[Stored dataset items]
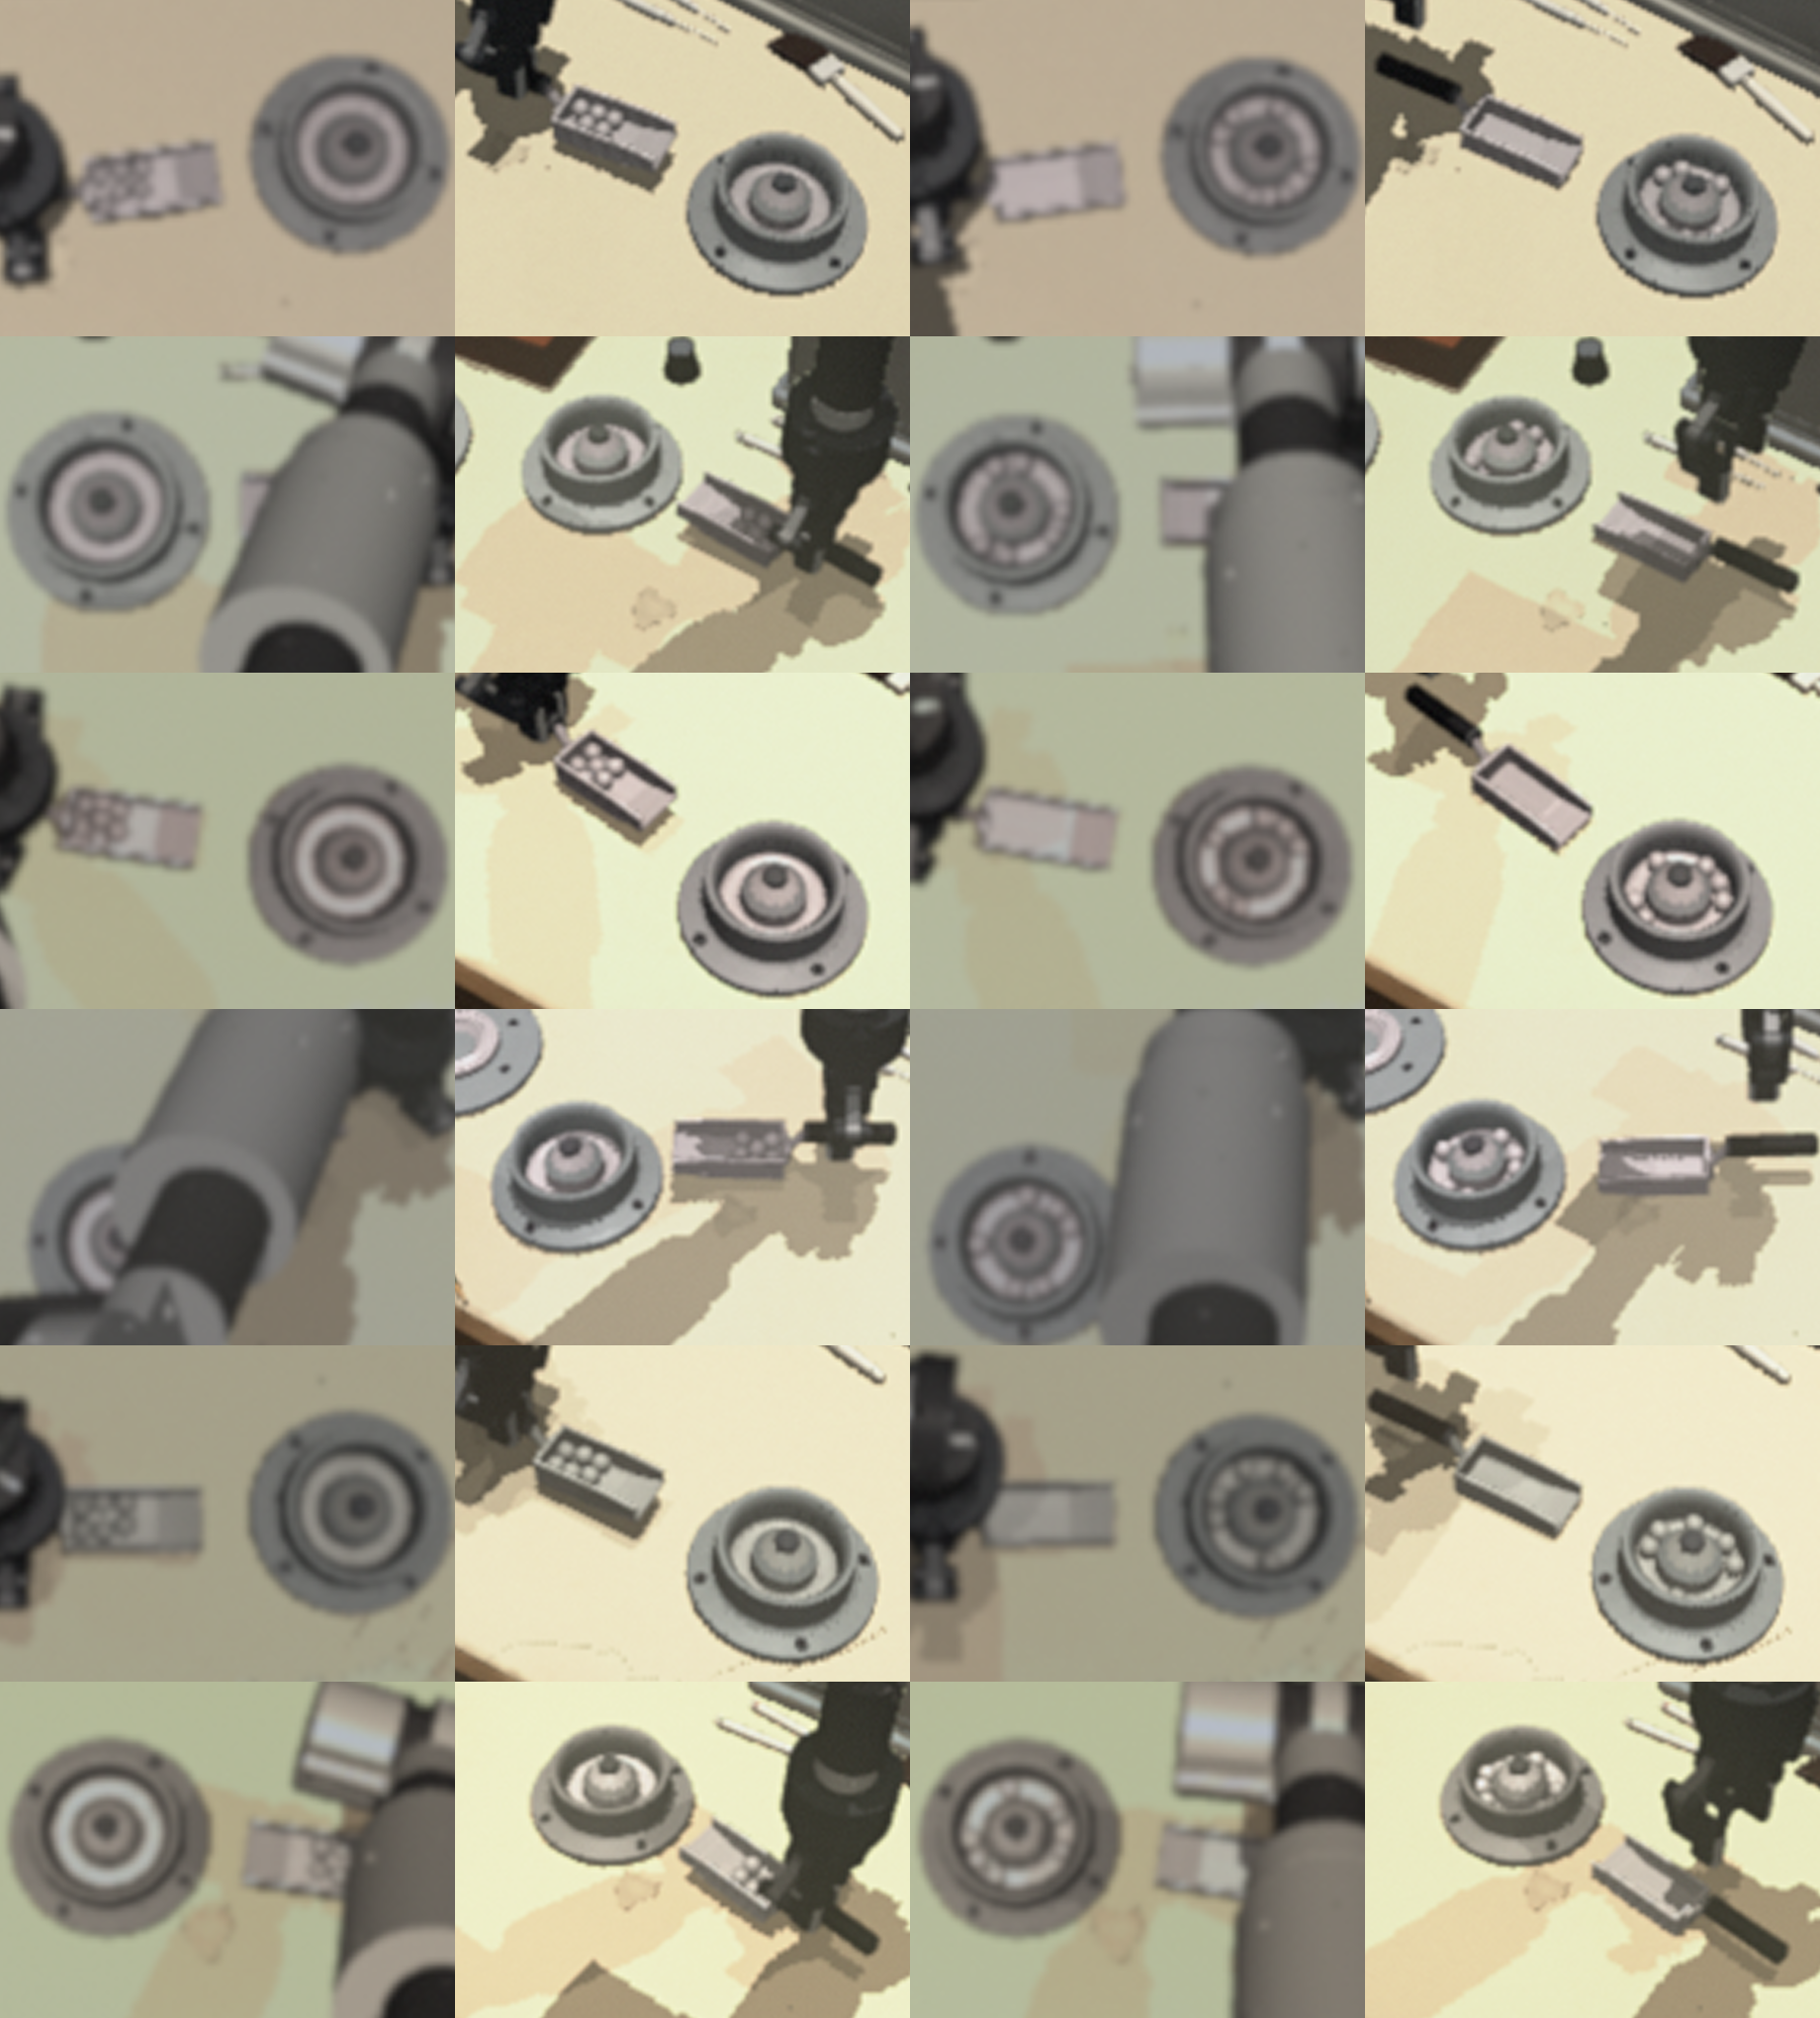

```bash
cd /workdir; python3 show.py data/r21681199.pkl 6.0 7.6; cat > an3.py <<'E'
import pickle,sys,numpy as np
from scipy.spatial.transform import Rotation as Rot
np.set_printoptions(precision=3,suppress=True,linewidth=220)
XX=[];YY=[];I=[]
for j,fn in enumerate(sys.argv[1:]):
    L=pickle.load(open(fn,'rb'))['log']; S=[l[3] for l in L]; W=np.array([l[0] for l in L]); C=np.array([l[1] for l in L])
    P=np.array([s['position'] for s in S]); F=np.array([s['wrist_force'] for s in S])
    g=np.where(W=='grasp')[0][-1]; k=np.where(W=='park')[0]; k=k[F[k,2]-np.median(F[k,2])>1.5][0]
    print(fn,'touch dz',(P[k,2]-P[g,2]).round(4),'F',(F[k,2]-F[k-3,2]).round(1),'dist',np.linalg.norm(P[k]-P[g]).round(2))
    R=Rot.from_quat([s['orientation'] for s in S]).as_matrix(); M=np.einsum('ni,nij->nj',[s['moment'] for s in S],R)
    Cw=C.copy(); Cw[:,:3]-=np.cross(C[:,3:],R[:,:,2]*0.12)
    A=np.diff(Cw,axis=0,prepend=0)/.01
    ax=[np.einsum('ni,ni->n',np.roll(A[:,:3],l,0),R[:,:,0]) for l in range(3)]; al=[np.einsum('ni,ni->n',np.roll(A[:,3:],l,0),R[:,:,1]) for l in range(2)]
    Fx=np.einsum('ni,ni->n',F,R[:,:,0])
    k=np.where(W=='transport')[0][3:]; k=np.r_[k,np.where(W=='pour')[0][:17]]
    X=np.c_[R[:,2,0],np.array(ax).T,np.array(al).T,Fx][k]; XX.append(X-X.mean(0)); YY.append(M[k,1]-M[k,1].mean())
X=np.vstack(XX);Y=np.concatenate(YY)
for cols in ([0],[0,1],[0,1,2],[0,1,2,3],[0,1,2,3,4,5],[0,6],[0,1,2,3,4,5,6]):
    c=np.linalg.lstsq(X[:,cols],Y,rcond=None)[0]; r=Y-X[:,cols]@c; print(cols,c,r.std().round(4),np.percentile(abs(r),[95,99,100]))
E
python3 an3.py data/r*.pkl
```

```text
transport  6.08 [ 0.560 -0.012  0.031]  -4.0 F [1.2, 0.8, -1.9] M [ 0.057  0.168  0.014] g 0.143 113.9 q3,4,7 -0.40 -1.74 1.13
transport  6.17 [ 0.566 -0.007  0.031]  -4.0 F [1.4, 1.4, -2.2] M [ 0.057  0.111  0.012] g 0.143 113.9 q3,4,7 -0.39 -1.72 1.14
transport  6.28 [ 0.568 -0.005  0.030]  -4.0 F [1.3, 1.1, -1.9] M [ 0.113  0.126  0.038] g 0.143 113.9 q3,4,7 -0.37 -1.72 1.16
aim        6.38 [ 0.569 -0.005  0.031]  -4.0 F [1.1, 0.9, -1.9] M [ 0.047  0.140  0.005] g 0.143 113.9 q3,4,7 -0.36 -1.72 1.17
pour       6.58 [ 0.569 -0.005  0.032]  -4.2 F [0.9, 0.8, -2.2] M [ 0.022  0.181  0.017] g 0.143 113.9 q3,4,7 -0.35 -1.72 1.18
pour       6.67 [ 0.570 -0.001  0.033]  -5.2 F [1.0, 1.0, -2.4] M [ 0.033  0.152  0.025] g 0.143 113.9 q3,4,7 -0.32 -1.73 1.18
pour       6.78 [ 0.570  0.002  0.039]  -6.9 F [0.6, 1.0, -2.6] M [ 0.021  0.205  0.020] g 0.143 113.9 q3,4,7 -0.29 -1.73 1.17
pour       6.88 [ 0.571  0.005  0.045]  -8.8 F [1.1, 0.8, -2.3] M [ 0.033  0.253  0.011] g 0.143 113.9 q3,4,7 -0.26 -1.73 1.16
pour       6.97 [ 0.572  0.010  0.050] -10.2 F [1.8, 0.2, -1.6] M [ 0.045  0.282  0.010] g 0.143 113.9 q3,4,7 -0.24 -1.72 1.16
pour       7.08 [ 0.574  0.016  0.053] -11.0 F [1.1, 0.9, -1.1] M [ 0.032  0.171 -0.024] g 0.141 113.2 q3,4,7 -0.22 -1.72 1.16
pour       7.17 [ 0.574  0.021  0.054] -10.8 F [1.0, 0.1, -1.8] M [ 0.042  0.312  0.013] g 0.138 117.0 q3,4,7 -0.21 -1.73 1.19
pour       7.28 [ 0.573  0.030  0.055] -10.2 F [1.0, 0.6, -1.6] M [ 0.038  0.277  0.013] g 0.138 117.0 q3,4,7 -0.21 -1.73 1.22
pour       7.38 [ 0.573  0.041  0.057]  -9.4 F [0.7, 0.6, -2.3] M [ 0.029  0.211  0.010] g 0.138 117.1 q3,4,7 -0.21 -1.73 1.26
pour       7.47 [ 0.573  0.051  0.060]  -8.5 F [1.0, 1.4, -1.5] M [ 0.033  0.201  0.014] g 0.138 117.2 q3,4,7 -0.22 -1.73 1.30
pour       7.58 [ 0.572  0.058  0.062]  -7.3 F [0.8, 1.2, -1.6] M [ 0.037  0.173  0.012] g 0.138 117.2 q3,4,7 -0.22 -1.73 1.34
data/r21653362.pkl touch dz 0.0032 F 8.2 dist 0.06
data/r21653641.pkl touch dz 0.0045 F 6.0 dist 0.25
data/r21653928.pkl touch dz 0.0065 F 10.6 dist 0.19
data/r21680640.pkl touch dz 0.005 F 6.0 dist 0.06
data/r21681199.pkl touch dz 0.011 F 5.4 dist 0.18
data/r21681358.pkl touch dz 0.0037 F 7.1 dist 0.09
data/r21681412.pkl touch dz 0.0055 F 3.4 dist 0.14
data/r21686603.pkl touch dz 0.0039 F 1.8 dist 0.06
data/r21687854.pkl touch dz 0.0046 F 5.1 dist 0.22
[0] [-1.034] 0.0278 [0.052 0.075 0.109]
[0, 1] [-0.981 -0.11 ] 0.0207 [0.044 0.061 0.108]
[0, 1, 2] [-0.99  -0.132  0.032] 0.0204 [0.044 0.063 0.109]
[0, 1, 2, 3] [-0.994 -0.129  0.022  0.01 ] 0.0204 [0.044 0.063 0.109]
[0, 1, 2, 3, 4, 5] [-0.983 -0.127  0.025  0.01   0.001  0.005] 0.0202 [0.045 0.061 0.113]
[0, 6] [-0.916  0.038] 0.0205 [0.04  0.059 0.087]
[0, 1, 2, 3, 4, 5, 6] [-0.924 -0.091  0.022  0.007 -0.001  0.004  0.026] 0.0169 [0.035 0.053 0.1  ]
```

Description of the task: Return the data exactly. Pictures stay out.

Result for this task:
```bash
cd /workdir; python3 show.py data/r21681199.pkl 6.0 7.6; cat > an3.py <<'E'
import pickle,sys,numpy as np
from scipy.spatial.transform import Rotation as Rot
np.set_printoptions(precision=3,suppress=True,linewidth=220)
XX=[];YY=[];I=[]
for j,fn in enumerate(sys.argv[1:]):
    L=pickle.load(open(fn,'rb'))['log']; S=[l[3] for l in L]; W=np.array([l[0] for l in L]); C=np.array([l[1] for l in L])
    P=np.array([s['position'] for s in S]); F=np.array([s['wrist_force'] for s in S])
    g=np.where(W=='grasp')[0][-1]; k=np.where(W=='park')[0]; k=k[F[k,2]-np.median(F[k,2])>1.5][0]
    print(fn,'touch dz',(P[k,2]-P[g,2]).round(4),'F',(F[k,2]-F[k-3,2]).round(1),'dist',np.linalg.norm(P[k]-P[g]).round(2))
    R=Rot.from_quat([s['orientation'] for s in S]).as_matrix(); M=np.einsum('ni,nij->nj',[s['moment'] for s in S],R)
    Cw=C.copy(); Cw[:,:3]-=np.cross(C[:,3:],R[:,:,2]*0.12)
    A=np.diff(Cw,axis=0,prepend=0)/.01
    ax=[np.einsum('ni,ni->n',np.roll(A[:,:3],l,0),R[:,:,0]) for l in range(3)]; al=[np.einsum('ni,ni->n',np.roll(A[:,3:],l,0),R[:,:,1]) for l in range(2)]
    Fx=np.einsum('ni,ni->n',F,R[:,:,0])
    k=np.where(W=='transport')[0][3:]; k=np.r_[k,np.where(W=='pour')[0][:17]]
    X=np.c_[R[:,2,0],np.array(ax).T,np.array(al).T,Fx][k]; XX.append(X-X.mean(0)); YY.append(M[k,1]-M[k,1].mean())
X=np.vstack(XX);Y=np.concatenate(YY)
for cols in ([0],[0,1],[0,1,2],[0,1,2,3],[0,1,2,3,4,5],[0,6],[0,1,2,3,4,5,6]):
    c=np.linalg.lstsq(X[:,cols],Y,rcond=None)[0]; r=Y-X[:,cols]@c; print(cols,c,r.std().round(4),np.percentile(abs(r),[95,99,100]))
E
python3 an3.py data/r*.pkl
```

```text
transport  6.08 [ 0.560 -0.012  0.031]  -4.0 F [1.2, 0.8, -1.9] M [ 0.057  0.168  0.014] g 0.143 113.9 q3,4,7 -0.40 -1.74 1.13
transport  6.17 [ 0.566 -0.007  0.031]  -4.0 F [1.4, 1.4, -2.2] M [ 0.057  0.111  0.012] g 0.143 113.9 q3,4,7 -0.39 -1.72 1.14
transport  6.28 [ 0.568 -0.005  0.030]  -4.0 F [1.3, 1.1, -1.9] M [ 0.113  0.126  0.038] g 0.143 113.9 q3,4,7 -0.37 -1.72 1.16
aim        6.38 [ 0.569 -0.005  0.031]  -4.0 F [1.1, 0.9, -1.9] M [ 0.047  0.140  0.005] g 0.143 113.9 q3,4,7 -0.36 -1.72 1.17
pour       6.58 [ 0.569 -0.005  0.032]  -4.2 F [0.9, 0.8, -2.2] M [ 0.022  0.181  0.017] g 0.143 113.9 q3,4,7 -0.35 -1.72 1.18
pour       6.67 [ 0.570 -0.001  0.033]  -5.2 F [1.0, 1.0, -2.4] M [ 0.033  0.152  0.025] g 0.143 113.9 q3,4,7 -0.32 -1.73 1.18
pour       6.78 [ 0.570  0.002  0.039]  -6.9 F [0.6, 1.0, -2.6] M [ 0.021  0.205  0.020] g 0.143 113.9 q3,4,7 -0.29 -1.73 1.17
pour       6.88 [ 0.571  0.005  0.045]  -8.8 F [1.1, 0.8, -2.3] M [ 0.033  0.253  0.011] g 0.143 113.9 q3,4,7 -0.26 -1.73 1.16
pour       6.97 [ 0.572  0.010  0.050] -10.2 F [1.8, 0.2, -1.6] M [ 0.045  0.282  0.010] g 0.143 113.9 q3,4,7 -0.24 -1.72 1.16
pour       7.08 [ 0.574  0.016  0.053] -11.0 F [1.1, 0.9, -1.1] M [ 0.032  0.171 -0.024] g 0.141 113.2 q3,4,7 -0.22 -1.72 1.16
pour       7.17 [ 0.574  0.021  0.054] -10.8 F [1.0, 0.1, -1.8] M [ 0.042  0.312  0.013] g 0.138 117.0 q3,4,7 -0.21 -1.73 1.19
pour       7.28 [ 0.573  0.030  0.055] -10.2 F [1.0, 0.6, -1.6] M [ 0.038  0.277  0.013] g 0.138 117.0 q3,4,7 -0.21 -1.73 1.22
pour       7.38 [ 0.573  0.041  0.057]  -9.4 F [0.7, 0.6, -2.3] M [ 0.029  0.211  0.010] g 0.138 117.1 q3,4,7 -0.21 -1.73 1.26
pour       7.47 [ 0.573  0.051  0.060]  -8.5 F [1.0, 1.4, -1.5] M [ 0.033  0.201  0.014] g 0.138 117.2 q3,4,7 -0.22 -1.73 1.30
pour       7.58 [ 0.572  0.058  0.062]  -7.3 F [0.8, 1.2, -1.6] M [ 0.037  0.173  0.012] g 0.138 117.2 q3,4,7 -0.22 -1.73 1.34
data/r21653362.pkl touch dz 0.0032 F 8.2 dist 0.06
data/r21653641.pkl touch dz 0.0045 F 6.0 dist 0.25
data/r21653928.pkl touch dz 0.0065 F 10.6 dist 0.19
data/r21680640.pkl touch dz 0.005 F 6.0 dist 0.06
data/r21681199.pkl touch dz 0.011 F 5.4 dist 0.18
data/r21681358.pkl touch dz 0.0037 F 7.1 dist 0.09
data/r21681412.pkl touch dz 0.0055 F 3.4 dist 0.14
data/r21686603.pkl touch dz 0.0039 F 1.8 dist 0.06
data/r21687854.pkl touch dz 0.0046 F 5.1 dist 0.22
[0] [-1.034] 0.0278 [0.052 0.075 0.109]
[0, 1] [-0.981 -0.11 ] 0.0207 [0.044 0.061 0.108]
[0, 1, 2] [-0.99  -0.132  0.032] 0.0204 [0.044 0.063 0.109]
[0, 1, 2, 3] [-0.994 -0.129  0.022  0.01 ] 0.0204 [0.044 0.063 0.109]
[0, 1, 2, 3, 4, 5] [-0.983 -0.127  0.025  0.01   0.001  0.005] 0.0202 [0.045 0.061 0.113]
[0, 6] [-0.916  0.038] 0.0205 [0.04  0.059 0.087]
[0, 1, 2, 3, 4, 5, 6] [-0.924 -0.091  0.022  0.007 -0.001  0.004  0.026] 0.0169 [0.035 0.053 0.1  ]
```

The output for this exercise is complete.